In what I presume to be the FT‘s humour column, Mr. Altucher writes,

“First, and foremost, (college is) too expensive. To send a kid to college you need from $200,000 to $400,000. That’s insane. There’s no way the incremental advantage they get from having a diploma will ever pay back that amount.”

In 2002, the US Census Bureau reported the following:

“As shown in Figure 3, for full-time, year-round workers, the 40-year synthetic earnings estimates are about $1.0 million (in 1999 dollars) for high school dropouts, while completing high school would increase earnings by another quarter-million dollars (to $1.2 million).

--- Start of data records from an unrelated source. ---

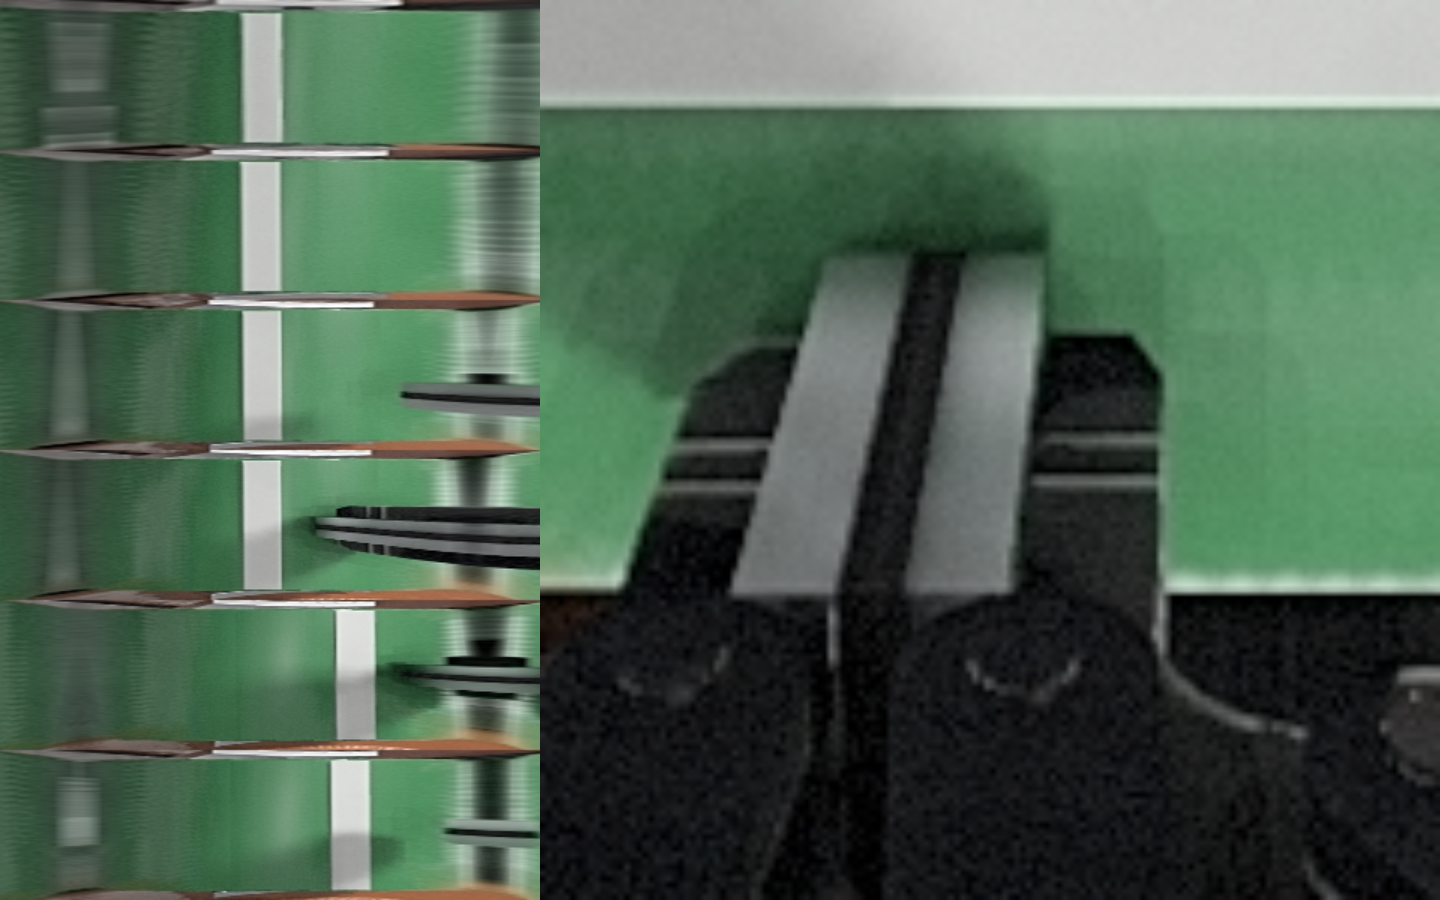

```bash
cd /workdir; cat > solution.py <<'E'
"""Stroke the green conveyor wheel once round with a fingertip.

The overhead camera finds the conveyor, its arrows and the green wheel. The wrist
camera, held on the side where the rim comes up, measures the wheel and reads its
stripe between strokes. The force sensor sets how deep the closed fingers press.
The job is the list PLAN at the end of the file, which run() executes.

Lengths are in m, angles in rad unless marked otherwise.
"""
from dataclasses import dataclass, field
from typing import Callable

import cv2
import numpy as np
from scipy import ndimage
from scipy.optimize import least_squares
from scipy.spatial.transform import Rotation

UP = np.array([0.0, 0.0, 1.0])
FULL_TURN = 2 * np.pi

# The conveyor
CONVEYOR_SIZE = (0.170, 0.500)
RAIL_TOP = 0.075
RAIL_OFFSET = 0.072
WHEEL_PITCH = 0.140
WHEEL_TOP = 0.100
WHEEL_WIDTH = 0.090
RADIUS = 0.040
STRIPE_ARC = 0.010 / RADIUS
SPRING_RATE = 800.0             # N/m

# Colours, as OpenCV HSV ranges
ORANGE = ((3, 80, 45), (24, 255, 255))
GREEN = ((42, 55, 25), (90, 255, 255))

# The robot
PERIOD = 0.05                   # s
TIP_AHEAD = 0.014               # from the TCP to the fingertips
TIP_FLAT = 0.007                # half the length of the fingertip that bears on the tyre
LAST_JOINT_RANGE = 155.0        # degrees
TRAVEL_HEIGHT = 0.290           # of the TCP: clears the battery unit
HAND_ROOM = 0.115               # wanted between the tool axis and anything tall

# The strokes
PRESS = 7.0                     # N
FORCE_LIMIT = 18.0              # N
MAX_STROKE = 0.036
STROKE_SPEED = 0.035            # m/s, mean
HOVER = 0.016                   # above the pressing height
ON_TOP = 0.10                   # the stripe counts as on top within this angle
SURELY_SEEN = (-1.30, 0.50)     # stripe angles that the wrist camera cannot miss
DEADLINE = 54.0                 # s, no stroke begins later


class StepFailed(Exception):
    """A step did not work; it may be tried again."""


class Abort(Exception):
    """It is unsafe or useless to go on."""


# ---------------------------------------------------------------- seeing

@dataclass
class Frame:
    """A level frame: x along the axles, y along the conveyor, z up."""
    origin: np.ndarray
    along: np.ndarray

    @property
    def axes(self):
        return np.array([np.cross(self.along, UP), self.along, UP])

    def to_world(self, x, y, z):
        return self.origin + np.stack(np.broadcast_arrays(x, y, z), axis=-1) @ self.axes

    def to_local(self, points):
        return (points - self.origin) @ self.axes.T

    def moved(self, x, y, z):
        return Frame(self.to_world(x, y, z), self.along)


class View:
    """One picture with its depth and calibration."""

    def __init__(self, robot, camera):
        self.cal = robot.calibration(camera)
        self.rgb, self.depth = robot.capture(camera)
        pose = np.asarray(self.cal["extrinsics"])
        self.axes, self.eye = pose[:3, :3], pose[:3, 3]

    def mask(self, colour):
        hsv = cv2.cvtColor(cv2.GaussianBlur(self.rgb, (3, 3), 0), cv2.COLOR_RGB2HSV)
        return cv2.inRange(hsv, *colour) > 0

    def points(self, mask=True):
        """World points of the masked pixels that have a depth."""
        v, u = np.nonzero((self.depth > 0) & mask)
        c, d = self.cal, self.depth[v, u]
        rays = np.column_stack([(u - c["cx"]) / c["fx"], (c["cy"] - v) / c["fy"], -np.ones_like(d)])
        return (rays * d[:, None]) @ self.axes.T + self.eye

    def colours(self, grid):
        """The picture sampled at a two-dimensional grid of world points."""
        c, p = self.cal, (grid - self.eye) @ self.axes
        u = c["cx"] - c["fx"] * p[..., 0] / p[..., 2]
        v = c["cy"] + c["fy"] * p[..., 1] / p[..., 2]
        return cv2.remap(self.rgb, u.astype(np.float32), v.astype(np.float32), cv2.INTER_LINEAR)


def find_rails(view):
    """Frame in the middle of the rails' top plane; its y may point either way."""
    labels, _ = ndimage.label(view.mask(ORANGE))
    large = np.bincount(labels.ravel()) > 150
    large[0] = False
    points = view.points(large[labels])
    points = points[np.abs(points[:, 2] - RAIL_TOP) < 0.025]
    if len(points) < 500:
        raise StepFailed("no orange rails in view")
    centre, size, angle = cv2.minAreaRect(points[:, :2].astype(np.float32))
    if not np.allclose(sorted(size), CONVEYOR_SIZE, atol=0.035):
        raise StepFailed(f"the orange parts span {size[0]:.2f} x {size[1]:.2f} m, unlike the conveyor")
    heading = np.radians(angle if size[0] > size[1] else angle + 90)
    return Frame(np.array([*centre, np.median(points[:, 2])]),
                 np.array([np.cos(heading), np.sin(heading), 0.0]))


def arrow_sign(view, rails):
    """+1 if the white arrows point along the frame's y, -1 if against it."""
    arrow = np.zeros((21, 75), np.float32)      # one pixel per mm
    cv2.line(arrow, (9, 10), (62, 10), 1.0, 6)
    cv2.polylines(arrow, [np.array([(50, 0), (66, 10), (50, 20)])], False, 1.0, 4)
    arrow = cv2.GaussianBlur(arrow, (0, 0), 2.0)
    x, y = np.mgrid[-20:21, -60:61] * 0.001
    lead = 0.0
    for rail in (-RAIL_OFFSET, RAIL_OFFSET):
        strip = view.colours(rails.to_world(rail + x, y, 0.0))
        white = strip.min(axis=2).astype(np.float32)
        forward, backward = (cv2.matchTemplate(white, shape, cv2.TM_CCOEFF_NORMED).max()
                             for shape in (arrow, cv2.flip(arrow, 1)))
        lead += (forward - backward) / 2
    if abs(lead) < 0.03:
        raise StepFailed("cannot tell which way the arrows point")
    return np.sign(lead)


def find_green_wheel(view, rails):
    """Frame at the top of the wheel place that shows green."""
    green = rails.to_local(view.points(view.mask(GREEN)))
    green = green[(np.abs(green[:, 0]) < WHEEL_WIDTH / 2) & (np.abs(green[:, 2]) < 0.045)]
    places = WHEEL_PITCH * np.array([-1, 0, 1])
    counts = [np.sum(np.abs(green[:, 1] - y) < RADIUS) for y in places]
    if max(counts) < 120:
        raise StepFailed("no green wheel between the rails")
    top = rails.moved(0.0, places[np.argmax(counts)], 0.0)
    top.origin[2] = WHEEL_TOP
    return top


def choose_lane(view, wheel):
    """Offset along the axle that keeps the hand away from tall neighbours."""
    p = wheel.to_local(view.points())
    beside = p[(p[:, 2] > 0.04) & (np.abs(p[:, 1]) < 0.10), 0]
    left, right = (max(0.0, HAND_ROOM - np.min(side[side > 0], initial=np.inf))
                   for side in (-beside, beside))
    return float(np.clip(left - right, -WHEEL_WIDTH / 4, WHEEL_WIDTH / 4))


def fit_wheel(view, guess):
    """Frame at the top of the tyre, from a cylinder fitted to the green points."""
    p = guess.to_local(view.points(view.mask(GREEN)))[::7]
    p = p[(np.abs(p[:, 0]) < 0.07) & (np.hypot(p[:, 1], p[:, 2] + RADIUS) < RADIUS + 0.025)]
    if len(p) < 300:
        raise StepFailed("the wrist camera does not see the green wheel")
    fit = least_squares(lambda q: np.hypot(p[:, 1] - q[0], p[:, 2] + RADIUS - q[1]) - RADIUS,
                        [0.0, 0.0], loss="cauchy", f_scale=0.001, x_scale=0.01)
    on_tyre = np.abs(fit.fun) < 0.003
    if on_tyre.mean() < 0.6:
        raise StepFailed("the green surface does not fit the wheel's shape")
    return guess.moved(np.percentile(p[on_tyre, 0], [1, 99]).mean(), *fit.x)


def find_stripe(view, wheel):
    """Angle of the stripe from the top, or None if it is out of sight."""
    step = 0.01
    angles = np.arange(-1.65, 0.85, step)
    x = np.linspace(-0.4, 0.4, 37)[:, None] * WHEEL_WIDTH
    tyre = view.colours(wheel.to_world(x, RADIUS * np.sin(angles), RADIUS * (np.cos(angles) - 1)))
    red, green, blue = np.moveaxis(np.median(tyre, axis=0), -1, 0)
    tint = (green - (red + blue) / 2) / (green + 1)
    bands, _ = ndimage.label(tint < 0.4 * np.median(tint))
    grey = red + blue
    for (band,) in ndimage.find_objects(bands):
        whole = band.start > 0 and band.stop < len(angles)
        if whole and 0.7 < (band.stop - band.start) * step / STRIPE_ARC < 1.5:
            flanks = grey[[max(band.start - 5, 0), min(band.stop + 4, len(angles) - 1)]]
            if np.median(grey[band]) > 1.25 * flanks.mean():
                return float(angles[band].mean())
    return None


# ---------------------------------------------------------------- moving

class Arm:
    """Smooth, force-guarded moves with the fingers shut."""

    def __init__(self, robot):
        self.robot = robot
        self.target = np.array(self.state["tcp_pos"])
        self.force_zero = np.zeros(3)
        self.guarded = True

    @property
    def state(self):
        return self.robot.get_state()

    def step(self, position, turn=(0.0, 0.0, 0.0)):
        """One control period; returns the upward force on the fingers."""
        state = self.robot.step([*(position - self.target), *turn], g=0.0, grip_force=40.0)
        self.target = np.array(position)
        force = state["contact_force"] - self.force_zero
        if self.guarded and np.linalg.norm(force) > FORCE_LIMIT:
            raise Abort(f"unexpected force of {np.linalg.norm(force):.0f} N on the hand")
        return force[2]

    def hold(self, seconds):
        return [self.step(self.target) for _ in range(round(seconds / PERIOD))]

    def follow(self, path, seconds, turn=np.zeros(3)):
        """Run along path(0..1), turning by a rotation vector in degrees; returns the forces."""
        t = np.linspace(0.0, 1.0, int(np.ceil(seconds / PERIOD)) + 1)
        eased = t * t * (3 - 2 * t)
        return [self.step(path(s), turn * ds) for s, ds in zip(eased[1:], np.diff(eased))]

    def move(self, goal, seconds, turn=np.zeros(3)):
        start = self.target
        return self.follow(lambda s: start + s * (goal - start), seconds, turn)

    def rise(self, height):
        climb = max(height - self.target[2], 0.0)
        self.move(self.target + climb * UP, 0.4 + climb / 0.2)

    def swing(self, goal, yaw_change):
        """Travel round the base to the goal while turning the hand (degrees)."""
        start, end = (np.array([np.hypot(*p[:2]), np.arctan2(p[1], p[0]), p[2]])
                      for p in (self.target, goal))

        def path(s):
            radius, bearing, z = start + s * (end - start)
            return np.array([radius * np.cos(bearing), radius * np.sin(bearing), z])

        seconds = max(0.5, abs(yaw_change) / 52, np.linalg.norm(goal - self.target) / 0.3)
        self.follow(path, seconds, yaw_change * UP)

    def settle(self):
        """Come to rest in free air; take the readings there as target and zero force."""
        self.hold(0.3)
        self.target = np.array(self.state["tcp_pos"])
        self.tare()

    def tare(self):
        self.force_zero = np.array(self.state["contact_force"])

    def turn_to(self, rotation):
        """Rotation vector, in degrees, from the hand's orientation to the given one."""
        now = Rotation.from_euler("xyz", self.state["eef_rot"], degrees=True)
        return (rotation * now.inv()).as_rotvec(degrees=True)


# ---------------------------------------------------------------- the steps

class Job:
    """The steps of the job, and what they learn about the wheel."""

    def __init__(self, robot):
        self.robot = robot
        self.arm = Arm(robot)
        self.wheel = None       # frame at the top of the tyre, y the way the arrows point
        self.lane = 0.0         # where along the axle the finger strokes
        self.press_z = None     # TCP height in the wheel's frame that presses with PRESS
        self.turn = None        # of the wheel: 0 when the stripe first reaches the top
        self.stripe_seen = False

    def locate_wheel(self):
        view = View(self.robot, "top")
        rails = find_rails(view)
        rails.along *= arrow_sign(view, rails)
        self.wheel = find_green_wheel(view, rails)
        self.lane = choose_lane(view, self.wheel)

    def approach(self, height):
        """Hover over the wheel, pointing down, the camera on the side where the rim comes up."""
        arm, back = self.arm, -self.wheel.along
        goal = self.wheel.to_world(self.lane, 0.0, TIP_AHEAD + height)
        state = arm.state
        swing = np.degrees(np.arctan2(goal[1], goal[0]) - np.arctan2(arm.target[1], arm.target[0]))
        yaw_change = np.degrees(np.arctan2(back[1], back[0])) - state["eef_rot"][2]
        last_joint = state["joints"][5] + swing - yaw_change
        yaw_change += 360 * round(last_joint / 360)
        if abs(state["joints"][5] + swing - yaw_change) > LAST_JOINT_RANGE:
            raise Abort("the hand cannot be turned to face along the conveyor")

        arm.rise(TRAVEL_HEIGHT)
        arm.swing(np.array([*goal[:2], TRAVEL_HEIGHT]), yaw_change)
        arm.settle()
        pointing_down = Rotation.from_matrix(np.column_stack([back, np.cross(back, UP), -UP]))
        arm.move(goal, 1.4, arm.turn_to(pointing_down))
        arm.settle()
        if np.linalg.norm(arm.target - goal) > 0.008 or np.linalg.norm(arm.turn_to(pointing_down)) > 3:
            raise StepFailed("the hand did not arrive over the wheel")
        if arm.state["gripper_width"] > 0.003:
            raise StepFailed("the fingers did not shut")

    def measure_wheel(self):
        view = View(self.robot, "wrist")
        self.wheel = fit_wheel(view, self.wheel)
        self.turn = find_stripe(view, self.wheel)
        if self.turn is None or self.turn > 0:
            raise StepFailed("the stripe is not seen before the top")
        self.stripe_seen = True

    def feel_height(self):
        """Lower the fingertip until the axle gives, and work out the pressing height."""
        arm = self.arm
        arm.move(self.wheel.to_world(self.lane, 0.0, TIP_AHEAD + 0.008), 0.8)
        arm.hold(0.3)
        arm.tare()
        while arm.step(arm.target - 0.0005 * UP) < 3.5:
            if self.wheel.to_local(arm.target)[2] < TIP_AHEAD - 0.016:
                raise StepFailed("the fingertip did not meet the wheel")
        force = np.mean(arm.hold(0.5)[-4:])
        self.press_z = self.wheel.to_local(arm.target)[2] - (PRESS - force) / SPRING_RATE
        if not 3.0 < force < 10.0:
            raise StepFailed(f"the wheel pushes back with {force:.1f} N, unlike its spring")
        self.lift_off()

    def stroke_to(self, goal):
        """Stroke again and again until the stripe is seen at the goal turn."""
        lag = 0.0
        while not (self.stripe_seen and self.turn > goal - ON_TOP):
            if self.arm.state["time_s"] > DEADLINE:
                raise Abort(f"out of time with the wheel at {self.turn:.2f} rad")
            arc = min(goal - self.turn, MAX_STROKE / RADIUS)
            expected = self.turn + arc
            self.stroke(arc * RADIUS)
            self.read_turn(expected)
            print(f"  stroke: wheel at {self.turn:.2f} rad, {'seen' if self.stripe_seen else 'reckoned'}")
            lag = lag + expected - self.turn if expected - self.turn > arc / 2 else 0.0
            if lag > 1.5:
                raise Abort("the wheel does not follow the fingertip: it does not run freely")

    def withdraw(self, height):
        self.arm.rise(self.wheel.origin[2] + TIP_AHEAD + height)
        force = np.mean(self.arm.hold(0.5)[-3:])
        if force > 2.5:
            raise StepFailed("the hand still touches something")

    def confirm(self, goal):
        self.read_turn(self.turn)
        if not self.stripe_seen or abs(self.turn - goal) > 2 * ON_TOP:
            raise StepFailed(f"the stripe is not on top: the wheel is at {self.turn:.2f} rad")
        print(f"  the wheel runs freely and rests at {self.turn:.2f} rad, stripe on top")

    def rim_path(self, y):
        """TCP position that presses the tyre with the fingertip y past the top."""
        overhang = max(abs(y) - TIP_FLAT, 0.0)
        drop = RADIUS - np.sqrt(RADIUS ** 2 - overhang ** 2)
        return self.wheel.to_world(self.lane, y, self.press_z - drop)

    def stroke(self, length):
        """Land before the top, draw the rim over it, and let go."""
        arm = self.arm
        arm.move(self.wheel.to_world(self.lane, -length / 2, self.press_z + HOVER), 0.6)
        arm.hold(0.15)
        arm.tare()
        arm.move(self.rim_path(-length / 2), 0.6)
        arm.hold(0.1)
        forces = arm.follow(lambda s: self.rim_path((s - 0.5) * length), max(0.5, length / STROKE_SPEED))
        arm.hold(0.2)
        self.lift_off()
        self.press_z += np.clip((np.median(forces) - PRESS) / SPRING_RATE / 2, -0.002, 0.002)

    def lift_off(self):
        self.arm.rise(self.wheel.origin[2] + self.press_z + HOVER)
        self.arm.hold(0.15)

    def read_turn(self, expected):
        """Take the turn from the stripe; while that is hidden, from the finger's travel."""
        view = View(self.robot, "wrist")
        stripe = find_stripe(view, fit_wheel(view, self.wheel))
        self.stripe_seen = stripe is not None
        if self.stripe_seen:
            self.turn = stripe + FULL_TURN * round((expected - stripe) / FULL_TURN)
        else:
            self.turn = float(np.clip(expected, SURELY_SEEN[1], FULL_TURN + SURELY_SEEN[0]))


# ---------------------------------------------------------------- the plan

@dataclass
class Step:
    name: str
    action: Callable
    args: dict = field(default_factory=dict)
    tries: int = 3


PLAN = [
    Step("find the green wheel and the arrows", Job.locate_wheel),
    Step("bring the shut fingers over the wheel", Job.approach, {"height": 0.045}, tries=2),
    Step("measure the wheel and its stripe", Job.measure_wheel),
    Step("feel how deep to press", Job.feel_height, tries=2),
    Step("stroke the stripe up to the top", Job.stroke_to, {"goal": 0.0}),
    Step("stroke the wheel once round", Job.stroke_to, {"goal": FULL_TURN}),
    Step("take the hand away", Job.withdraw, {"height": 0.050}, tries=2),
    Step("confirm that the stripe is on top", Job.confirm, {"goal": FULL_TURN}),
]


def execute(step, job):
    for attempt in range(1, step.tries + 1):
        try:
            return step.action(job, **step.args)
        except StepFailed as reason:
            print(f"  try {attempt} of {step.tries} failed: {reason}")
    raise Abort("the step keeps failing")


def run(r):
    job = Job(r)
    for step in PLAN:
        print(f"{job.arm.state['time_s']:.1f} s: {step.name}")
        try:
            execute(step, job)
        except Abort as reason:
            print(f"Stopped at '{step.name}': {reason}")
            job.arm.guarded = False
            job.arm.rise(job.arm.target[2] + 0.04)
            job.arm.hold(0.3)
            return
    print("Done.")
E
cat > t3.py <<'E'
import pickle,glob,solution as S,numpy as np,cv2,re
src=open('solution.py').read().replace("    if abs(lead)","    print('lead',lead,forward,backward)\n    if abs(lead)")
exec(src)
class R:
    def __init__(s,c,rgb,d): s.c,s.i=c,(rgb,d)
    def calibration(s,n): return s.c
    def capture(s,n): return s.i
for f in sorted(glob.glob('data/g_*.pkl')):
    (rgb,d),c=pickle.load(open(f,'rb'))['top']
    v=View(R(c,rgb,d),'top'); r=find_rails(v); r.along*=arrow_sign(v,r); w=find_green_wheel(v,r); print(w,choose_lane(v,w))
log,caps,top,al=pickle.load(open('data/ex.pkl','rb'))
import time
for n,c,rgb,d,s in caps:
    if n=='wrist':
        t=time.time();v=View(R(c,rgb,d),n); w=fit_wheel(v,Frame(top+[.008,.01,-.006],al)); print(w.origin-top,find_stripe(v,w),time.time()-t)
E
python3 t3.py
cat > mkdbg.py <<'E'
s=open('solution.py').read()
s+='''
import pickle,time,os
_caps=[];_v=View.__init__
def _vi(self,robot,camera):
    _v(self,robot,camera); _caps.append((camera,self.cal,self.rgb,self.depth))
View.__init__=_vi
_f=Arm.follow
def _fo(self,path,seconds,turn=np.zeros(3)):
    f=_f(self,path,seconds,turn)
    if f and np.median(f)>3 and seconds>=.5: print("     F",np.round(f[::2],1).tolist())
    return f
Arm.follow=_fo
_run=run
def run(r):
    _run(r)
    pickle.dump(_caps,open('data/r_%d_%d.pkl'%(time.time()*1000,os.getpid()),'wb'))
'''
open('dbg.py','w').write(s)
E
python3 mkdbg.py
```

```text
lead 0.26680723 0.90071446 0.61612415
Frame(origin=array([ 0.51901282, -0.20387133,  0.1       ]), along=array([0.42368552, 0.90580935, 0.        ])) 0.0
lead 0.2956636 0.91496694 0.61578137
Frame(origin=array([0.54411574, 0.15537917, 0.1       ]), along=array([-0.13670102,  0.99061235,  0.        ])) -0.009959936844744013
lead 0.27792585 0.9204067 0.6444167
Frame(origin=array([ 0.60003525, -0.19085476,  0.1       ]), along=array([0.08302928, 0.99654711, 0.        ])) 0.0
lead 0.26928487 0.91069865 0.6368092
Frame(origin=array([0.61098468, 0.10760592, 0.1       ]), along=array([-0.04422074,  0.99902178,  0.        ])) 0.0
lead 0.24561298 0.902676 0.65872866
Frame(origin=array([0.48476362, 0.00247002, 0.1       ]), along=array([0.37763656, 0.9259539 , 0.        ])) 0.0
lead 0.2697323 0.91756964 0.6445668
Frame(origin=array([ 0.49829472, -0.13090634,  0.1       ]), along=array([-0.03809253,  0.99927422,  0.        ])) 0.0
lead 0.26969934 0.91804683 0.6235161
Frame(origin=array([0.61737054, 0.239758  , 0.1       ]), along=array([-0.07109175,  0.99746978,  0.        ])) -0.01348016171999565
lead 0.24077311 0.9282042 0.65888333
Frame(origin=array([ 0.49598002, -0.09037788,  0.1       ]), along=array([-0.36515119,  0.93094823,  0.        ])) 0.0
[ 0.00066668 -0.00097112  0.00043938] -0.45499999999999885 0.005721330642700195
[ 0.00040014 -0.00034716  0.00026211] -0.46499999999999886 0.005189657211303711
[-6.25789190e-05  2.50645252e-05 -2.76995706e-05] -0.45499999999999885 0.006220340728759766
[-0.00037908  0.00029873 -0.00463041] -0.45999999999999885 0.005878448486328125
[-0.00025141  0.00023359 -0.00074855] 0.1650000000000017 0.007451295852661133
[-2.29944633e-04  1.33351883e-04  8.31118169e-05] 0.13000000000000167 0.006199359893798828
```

People who attended some college (but did not earn a degree) might expect work-life earnings of about $1.5 million, and slightly more for people with associates degrees ($1.6 million). Over a work-life, individuals who have a bachelor’s degree would earn on average $2.1 million — about one third more than workers who did not finish college, and nearly twice as much as workers with only a high school diploma. A master’s degree holder tops a bachelor’s degree holder at $2.5 million. Doctoral ($3.4 million) and professional degree holders ($4.4 million) do even better.”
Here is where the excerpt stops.